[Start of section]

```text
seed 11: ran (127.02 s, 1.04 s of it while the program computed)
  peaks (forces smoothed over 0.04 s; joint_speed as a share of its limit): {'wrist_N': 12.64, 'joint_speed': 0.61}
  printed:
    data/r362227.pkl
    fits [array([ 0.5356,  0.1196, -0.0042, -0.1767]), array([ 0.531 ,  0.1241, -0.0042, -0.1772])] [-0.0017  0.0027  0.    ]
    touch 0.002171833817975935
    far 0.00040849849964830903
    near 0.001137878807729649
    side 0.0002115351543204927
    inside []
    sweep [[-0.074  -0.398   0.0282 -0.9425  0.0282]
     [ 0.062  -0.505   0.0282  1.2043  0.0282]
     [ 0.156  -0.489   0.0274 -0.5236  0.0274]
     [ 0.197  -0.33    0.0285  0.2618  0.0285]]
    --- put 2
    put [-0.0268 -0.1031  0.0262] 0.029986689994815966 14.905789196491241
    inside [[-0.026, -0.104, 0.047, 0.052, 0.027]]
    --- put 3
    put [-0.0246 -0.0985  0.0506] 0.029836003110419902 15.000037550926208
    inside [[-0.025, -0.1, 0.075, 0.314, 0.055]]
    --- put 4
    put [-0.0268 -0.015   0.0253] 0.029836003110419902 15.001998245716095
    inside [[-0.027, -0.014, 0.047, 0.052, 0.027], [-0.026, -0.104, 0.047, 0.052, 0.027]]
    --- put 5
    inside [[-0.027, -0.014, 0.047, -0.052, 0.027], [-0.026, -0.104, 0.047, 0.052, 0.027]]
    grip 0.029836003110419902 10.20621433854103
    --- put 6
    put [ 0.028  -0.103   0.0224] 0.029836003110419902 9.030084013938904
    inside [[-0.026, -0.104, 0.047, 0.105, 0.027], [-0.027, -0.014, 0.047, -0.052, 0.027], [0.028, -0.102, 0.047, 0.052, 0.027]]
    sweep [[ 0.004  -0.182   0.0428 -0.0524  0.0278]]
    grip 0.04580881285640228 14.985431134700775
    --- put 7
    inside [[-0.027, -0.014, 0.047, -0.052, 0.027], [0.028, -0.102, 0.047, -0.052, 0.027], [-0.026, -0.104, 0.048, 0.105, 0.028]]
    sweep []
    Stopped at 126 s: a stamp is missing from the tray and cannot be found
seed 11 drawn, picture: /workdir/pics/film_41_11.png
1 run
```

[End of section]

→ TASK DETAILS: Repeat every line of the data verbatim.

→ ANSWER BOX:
```text
seed 11: ran (127.02 s, 1.04 s of it while the program computed)
  peaks (forces smoothed over 0.04 s; joint_speed as a share of its limit): {'wrist_N': 12.64, 'joint_speed': 0.61}
  printed:
    data/r362227.pkl
    fits [array([ 0.5356,  0.1196, -0.0042, -0.1767]), array([ 0.531 ,  0.1241, -0.0042, -0.1772])] [-0.0017  0.0027  0.    ]
    touch 0.002171833817975935
    far 0.00040849849964830903
    near 0.001137878807729649
    side 0.0002115351543204927
    inside []
    sweep [[-0.074  -0.398   0.0282 -0.9425  0.0282]
     [ 0.062  -0.505   0.0282  1.2043  0.0282]
     [ 0.156  -0.489   0.0274 -0.5236  0.0274]
     [ 0.197  -0.33    0.0285  0.2618  0.0285]]
    --- put 2
    put [-0.0268 -0.1031  0.0262] 0.029986689994815966 14.905789196491241
    inside [[-0.026, -0.104, 0.047, 0.052, 0.027]]
    --- put 3
    put [-0.0246 -0.0985  0.0506] 0.029836003110419902 15.000037550926208
    inside [[-0.025, -0.1, 0.075, 0.314, 0.055]]
    --- put 4
    put [-0.0268 -0.015   0.0253] 0.029836003110419902 15.001998245716095
    inside [[-0.027, -0.014, 0.047, 0.052, 0.027], [-0.026, -0.104, 0.047, 0.052, 0.027]]
    --- put 5
    inside [[-0.027, -0.014, 0.047, -0.052, 0.027], [-0.026, -0.104, 0.047, 0.052, 0.027]]
    grip 0.029836003110419902 10.20621433854103
    --- put 6
    put [ 0.028  -0.103   0.0224] 0.029836003110419902 9.030084013938904
    inside [[-0.026, -0.104, 0.047, 0.105, 0.027], [-0.027, -0.014, 0.047, -0.052, 0.027], [0.028, -0.102, 0.047, 0.052, 0.027]]
    sweep [[ 0.004  -0.182   0.0428 -0.0524  0.0278]]
    grip 0.04580881285640228 14.985431134700775
    --- put 7
    inside [[-0.027, -0.014, 0.047, -0.052, 0.027], [0.028, -0.102, 0.047, -0.052, 0.027], [-0.026, -0.104, 0.048, 0.105, 0.028]]
    sweep []
    Stopped at 126 s: a stamp is missing from the tray and cannot be found
seed 11 drawn, picture: /workdir/pics/film_41_11.png
1 run
```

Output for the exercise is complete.